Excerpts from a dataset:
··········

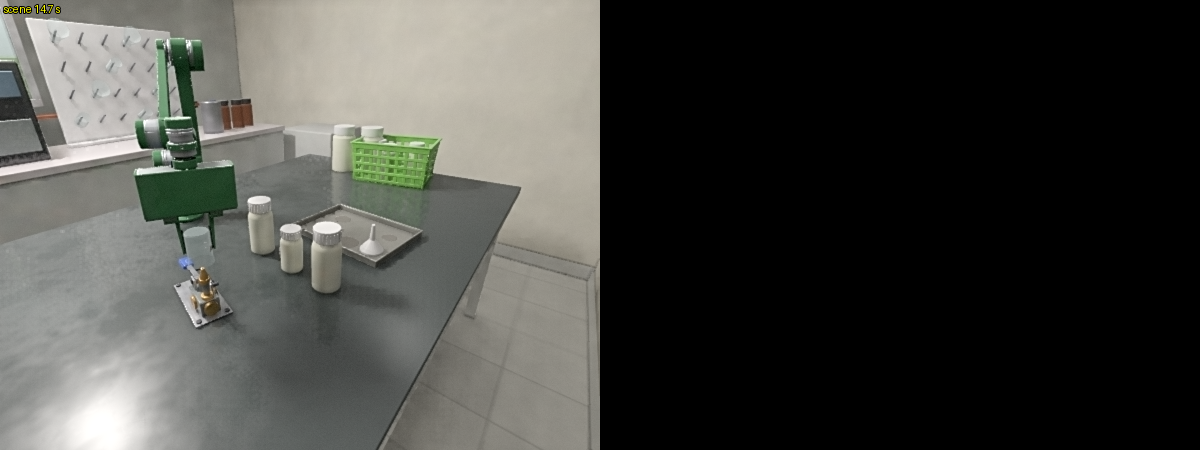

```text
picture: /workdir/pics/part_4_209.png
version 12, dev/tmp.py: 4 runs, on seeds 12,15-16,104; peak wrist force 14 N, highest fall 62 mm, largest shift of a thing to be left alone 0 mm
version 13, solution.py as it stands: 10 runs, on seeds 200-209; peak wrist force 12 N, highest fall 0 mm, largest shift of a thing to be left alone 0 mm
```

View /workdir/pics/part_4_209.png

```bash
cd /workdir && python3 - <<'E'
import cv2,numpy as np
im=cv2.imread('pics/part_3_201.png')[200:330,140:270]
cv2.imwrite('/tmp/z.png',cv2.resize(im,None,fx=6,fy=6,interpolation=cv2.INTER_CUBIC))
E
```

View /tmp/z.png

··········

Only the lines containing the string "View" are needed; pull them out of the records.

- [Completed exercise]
View /workdir/pics/part_4_209.png
View /tmp/z.png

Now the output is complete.